Comme une estive pour des vaches gestantes
Ces prairies de marais constituent un milieu très acide, où rien ne pousse à part l’herbe. Celle-ci a un niveau nutritif très faible. Olivier Philippe valorise les 65 hectares dont il dispose comme une estive pour une trentaine de vaches gestantes. « Ces prairies correspondent bien à leur niveau de besoin. Elles pâturent à partir de début mai, quand l’eau a découvert le sol, et arrivent au vêlage en fin d’été avec une note d’état corporel idéale. » C’est pour pouvoir valoriser le marais que l’éleveur a organisé ses vêlages en fin d’été.
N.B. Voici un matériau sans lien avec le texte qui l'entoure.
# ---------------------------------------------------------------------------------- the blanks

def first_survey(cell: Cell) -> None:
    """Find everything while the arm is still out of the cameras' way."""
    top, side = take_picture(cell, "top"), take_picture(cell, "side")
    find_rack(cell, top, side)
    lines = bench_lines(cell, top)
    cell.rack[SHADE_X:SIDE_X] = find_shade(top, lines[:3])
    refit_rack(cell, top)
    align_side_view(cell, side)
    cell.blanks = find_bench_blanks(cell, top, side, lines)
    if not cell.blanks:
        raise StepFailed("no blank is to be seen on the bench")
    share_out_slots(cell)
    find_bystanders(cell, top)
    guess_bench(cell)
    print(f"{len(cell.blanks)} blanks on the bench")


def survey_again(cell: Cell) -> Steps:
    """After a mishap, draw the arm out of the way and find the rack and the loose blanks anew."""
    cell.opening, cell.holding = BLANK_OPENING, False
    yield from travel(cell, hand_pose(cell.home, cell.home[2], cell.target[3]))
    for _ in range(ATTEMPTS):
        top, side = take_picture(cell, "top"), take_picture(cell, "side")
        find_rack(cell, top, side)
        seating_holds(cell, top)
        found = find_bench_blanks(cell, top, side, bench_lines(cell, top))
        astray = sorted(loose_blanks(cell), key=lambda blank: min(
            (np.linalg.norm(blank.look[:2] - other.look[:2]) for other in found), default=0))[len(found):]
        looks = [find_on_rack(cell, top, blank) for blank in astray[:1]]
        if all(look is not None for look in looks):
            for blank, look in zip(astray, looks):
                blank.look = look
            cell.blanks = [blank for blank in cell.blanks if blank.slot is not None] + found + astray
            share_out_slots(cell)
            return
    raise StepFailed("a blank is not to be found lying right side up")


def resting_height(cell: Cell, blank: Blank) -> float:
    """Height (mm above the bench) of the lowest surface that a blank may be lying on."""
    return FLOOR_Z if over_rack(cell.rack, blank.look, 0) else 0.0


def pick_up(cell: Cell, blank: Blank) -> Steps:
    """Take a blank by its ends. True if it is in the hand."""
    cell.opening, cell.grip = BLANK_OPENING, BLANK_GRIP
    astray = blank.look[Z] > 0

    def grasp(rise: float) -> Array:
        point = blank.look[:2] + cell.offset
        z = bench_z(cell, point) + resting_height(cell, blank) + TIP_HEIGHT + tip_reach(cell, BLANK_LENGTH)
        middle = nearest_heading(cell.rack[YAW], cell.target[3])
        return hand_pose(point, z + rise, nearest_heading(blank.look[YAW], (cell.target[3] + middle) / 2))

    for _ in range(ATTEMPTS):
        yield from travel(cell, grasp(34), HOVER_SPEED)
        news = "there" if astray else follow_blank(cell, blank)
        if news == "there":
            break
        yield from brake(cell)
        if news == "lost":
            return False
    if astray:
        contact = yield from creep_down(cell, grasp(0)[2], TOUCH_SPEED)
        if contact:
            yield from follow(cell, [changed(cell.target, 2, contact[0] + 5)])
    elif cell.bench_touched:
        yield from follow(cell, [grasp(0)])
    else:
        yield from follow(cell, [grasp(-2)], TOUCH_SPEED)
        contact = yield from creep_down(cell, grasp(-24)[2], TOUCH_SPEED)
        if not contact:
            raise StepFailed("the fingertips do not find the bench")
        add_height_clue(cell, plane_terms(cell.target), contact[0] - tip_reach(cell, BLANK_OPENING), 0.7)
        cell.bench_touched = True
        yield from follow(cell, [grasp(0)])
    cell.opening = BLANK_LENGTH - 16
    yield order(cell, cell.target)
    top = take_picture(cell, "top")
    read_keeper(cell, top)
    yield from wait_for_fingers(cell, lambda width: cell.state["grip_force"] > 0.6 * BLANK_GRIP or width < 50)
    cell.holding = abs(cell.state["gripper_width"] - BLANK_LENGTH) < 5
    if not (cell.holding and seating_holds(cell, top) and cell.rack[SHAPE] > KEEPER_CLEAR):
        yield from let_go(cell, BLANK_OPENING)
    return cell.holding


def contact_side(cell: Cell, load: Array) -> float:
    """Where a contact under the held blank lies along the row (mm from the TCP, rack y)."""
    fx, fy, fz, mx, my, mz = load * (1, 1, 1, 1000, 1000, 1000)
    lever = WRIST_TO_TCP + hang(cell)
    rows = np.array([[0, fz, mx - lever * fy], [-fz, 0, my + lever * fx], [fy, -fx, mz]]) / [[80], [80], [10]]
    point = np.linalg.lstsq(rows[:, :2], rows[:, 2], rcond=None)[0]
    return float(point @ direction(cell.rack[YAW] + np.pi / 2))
Il sèvre donc les veaux en avril, ce qui lui a donné l’opportunité, avec la place en bâtiment libérée, d’engraisser des mâles vendus à 14 mois. Les parcelles de marais ne sont pas faciles à exploiter. « On travaille sur une poche d’eau. Il m’arrive encore de temps en temps d’enliser un tracteur. Les prairies sont clôturées mais parfois une vache trouve le moyen de tomber à l’eau, et il faut aller la chercher. » Olivier Philippe partage ses pâturages avec un autre éleveur qui y conduit 14 vaches. « L’aspect sanitaire n’est pas un problème dans notre fonctionnement très simple et régulier. »
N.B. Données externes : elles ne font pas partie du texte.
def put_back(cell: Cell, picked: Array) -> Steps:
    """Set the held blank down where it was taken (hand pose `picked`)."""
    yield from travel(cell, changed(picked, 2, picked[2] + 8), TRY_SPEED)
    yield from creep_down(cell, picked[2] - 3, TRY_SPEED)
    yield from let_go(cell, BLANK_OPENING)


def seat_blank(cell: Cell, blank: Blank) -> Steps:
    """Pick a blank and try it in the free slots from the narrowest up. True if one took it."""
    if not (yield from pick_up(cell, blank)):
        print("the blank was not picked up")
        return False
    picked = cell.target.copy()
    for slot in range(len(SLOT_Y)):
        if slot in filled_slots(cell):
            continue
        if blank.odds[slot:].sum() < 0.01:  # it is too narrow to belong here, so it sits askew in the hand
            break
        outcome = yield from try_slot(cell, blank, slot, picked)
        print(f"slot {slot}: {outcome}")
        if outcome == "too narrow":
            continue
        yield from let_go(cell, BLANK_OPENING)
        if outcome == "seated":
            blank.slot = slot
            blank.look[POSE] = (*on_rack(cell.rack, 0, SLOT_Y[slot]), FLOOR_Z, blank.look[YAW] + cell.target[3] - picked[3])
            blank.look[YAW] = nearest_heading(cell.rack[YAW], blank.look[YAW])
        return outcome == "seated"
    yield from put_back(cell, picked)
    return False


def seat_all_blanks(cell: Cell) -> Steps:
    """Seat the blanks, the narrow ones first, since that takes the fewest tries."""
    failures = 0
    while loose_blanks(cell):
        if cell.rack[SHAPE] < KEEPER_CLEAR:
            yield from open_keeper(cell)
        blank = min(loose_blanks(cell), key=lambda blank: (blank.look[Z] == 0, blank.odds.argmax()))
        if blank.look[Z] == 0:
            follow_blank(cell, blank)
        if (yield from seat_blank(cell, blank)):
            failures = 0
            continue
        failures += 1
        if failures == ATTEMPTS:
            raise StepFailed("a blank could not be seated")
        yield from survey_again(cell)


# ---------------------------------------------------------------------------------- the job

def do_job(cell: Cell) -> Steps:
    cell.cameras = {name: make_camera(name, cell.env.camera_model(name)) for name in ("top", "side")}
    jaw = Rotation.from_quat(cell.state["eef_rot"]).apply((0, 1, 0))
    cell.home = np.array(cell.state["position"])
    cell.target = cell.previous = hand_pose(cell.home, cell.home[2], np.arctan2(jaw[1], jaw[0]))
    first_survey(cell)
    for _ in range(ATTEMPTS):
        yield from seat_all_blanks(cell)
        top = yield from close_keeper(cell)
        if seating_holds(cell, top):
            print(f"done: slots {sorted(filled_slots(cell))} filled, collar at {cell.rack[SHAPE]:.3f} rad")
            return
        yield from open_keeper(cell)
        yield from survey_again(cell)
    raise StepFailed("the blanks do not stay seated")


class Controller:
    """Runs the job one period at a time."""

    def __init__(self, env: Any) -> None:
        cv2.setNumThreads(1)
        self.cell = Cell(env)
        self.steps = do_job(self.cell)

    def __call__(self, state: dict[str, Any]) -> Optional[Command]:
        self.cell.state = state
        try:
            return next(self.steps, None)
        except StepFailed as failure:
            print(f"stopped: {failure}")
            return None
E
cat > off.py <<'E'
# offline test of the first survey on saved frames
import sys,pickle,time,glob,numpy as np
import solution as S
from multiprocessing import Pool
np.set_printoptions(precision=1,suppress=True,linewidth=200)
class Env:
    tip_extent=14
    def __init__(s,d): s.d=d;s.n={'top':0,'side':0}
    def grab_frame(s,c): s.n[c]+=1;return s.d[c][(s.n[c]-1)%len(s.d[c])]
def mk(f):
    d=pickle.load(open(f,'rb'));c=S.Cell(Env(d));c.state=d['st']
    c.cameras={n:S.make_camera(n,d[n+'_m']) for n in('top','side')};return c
Un rapport alarmant sur la biodiversité mondiale
La Plateforme intergouvernementale sur la biodiversité et les services écosystémiques (IPBES) rassemble 145 experts issus de 50 pays. Début mai, elle a approuvé à Paris lors de sa 7e session plénière un rapport qui a été énormément relayé dans les médias. Le communiqué de presse, titré « un taux d’extinction des espèces sans précédent et qui s’accélère », nous dit aussi qu’il n’est pas trop tard pour agir, mais seulement si nous agissons maintenant et à tous les niveaux, du local au mondial.
En savoir plus
L’Inra de Saint-Laurent-de-la-Prée, en Charente-Maritime, est le support d’un programme intitulé Élevage - prairies - oiseaux. Une expérimentation grandeur nature est menée sur 180 hectares avec le troupeau de vaches de races Maraîchine et Charolaise de l’Inra. La gestion du système vise à améliorer la biodiversité, la qualité de l’eau et des sols, et à augmenter l’autonomie du système d’élevage. L’équipe de l’Inra suit également des éleveurs du marais mouillé des Deux-Sèvres.
Des indicateurs pour évaluer la biodiversité des systèmes d’élevage ont été définis par le Casdar Indibio, conclu en 2014. L’effet croisé des pratiques agricoles et du paysage sur la diversité des espèces floristiques et faunistiques pour trois régions étudiées. C’est à partir de ce jeu de relations qu’un modèle de prédiction de la biodiversité a été mis au point, mais surtout qu’une démarche d’évaluation Biotex a été proposée pour mieux prendre en compte la diversité des espèces dans l’espace agricole.